Protection against noise pollution
Highly efficient power supplies offer another advantage in that they allow for passive convection cooling, something that has become the standard for power supplies in machine building and system engineering. Given that less heat is generated in the power supply overall, it can be dissipated from the unit via a cooling air flow and the aluminium housing. This means that the units do not require fans to remove the warm air – a feature that works across the entire power range.
This aspect is particularly attractive in medical technology. Fans inevitably generate noise and this can be perceived as annoying, especially if the equipment is near the patient. As a mechanical component, fans are also more frequently affected by failures.
By contrast, power supplies with convection cooling operate silently in the background, promoting a healing environment for patients and enabling maintenance-free operation.
New opportunities for developers of healthcare technology
Given the high standards of hygiene that hospitals and laboratories have to meet, medical equipment designs avoid corners and edges wherever possible. This makes units easier to clean and disinfect – but at the same time, a rounded design substantially reduces the space available for electronics. Power supplies that are as compact as possible suit this scenario and are opening up new possibilities in medical design.

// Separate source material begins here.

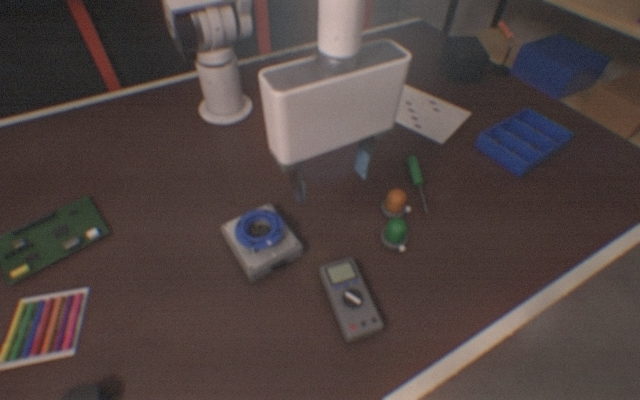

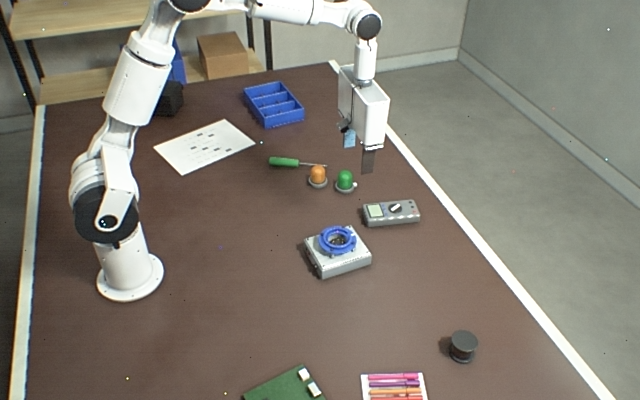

Thanks to the high efficiency levels of its power supplies, PULS is able to create designs that are highly compact and yet still comply with all the required protective measures for the patient environment. Most medical power supplies are larger than their industrial counterparts due to the additional insulation measures they require, such as larger clearance and creepage distances. For its medical power supplies, however, our PULS developers have succeeded in using housings that are identical to those used in standard power supplies for machine building and system engineering.
This makes it possible to accommodate 240 W in a housing measuring only 39 x 124 x 117 mm (width x height x depth). As a result, medical technology is also reaping the benefits that the progressive miniaturisation of system components is bringing in machine building.
Another industry feature that is gaining a foothold in an increasing number of sectors is the DIN rail. The most important arguments in favour of assembling system components on a DIN rail are quick installation and maximum flexibility, which enables a modular system structure. This means that individual components from different manufacturers can be combined to create a customised system that makes it possible to achieve the efficiency, performance and price levels required for the application. Another advantage of DIN rail assembly is that it allows users to mount power supplies from different performance classes on a single mounting system – something that also makes it easier to retrofit or replace components.
Manufacturers of medical devices tend to use open frame power supplies: most power supplies with medical approval available on the market are based on this design. With the M1 units in the CP series, PULS is taking a different approach. Based on our successful industrial power supplies, we are developing an expanding medical technology portfolio with solutions currently available for three different power classes: 120W (24V, 5A) , 240W (24V, 10A)and . Our developers are driven by a mission to combine the efficiency and reliability found in machine building and system engineering with the safety standards that the medical sector demands. The result is secure, durable and compact medical power supplies that benefit system developers, users and patients alike.